Printemps 2015. Première grossesse. Les bourgeons sortent et une petite graine germe en secret dans le creux de mon ventre, semant d’abord la consternation, puis la joie 

Printemps 2016. J’ai un bébé tout neuf. Il a 3 mois, j’ai l’impression que je sors ma tête de l’eau. Le lait coule à flots, je découvre que le sommeil se fractionne et s’égare, j’aime tellement que je ne me possède plus.  

Printemps 2017. Deuxième grossesse. On voulait deux ans de différence minimum. La vie décide d’exaucer très précisément notre souhait. Beaucoup moins de consternation, plus de joie, beaucoup moins le temps de s’attarder à cette joie. Pas le temps de me flatter la bedaine, j’ai un toddler en cavale à rattraper.  

Printemps 2018. J’ai encore un bébé tout neuf. J’ai les hormones dans le tapis. Je suis une fontaine de lait qui fournit pour deux. Je dégouline d’amour.  

Printemps 2019...rien. Ben pas rien, BEAUCOUP en fait. Beaucoup de rires, beaucoup de crises, beaucoup de réveils, beaucoup de bisous collants. Mais rien dans mon ventre. Mais pu d’hormones dans le tapis. 

Mon grand parle SANS ARRÊT. Il se pratique à écrire son nom tout seul. Il choisit lui-même ses sous-vêtements. Il invente de nouveaux mots. Il ment. Il me dit « Je t’aime » sans que je l’aie dit avant. Il me raconte ses journées.  

Mon petit marche. Il grimpe partout. Il me fait des coucous et commence à baragouiner quelques mots. Il grogne et arrache les jouets des mains de son frère. Il me donne des câlins. Il essaie de mettre ses souliers. Il est de moins en moins un bébé.  

C’est le printemps. Et je réalise que la sève qui monte dans les arbres fait monter comme une petite envie dans mon cœur. Une envie de créer une vie, encore. Une envie d’une autre rencontre exceptionnellement marquante, d’une autre aventure d’une intensité presque indicible. Une envie de multiplier les bonheurs collants, une envie de voir les yeux de mes minis briller en voyant pour la toute première fois leur petit frère ou leur petite sœur.
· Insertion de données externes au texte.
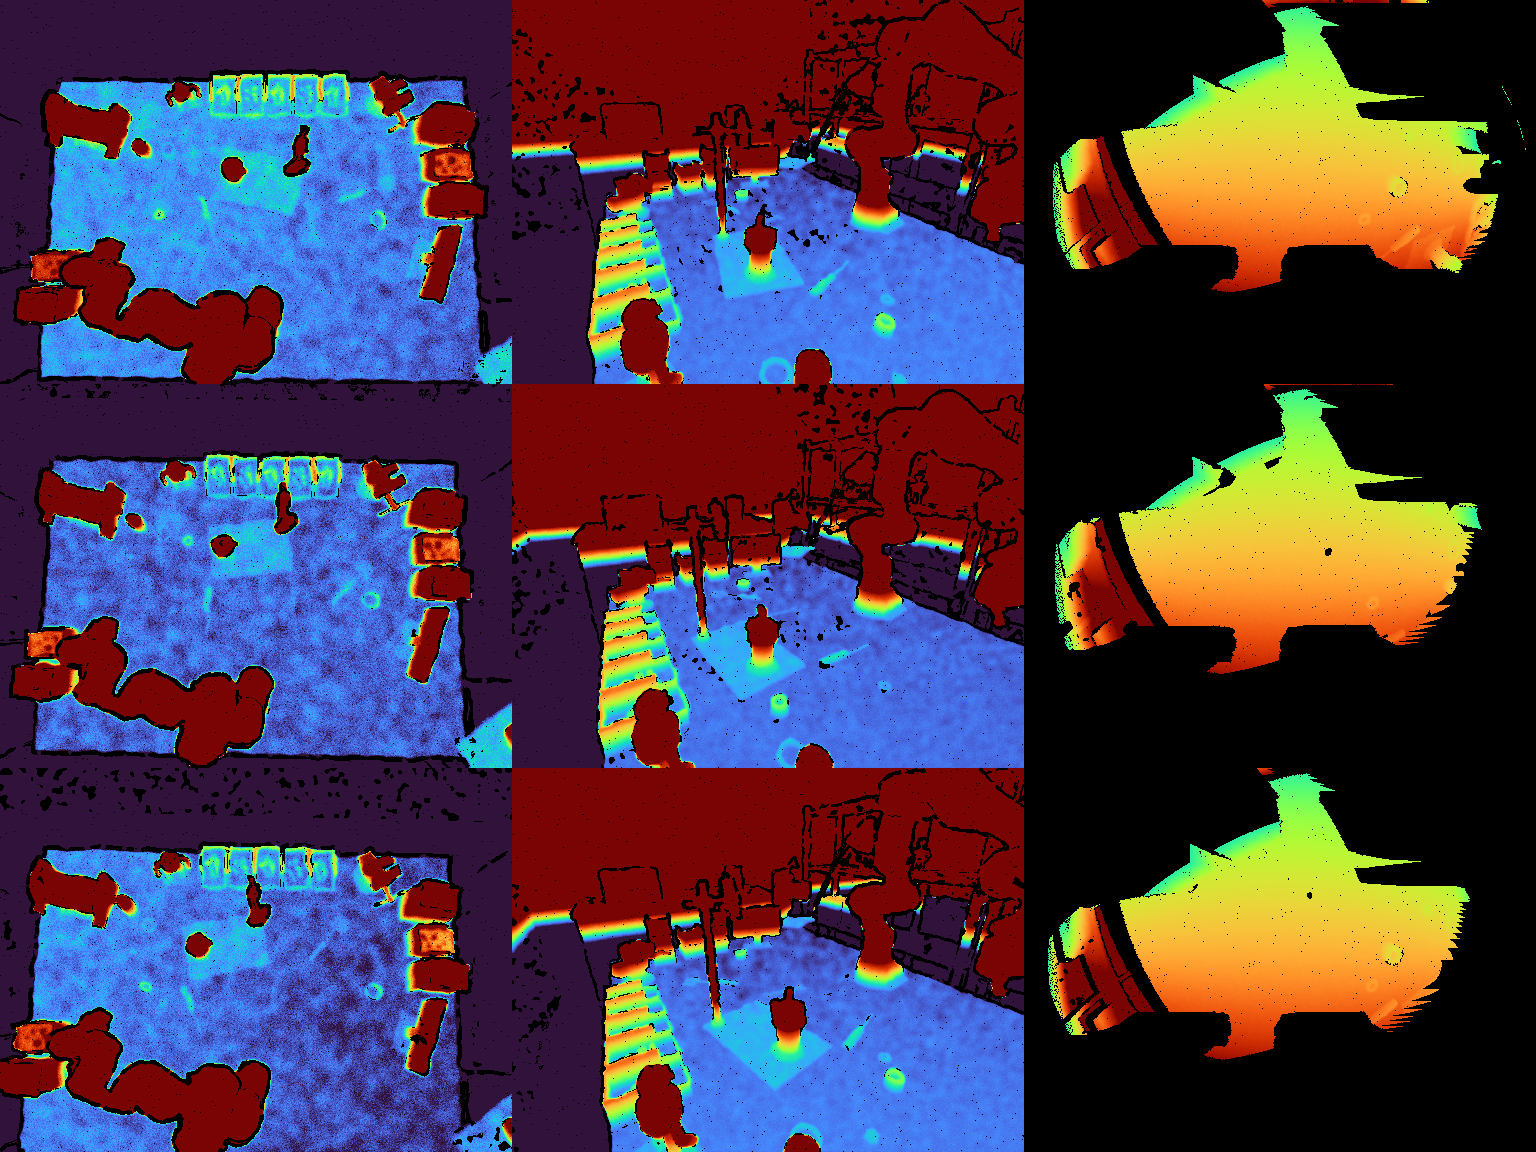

Une envie d’être une maison. Une envie de manquer de bras.  

Mais il y a ma tête. Ma tête qui sait très bien que ce n’est pas le moment d’avoir un troisième enfant. Ma tête qui pense même que ce ne sera jamais le temps d’en avoir un autre.  

Et mon corps qui en a vu de toutes les couleurs, mon corps qui aimerait recommencer à dormir un jour.  

Alors je retiens mon printemps fertile et je regarde éclore les bourgeons.  

Après 4 années un peu folles, mon été 2019 sera tranquille. Ça pince un peu, mais ça fait du bien en même temps.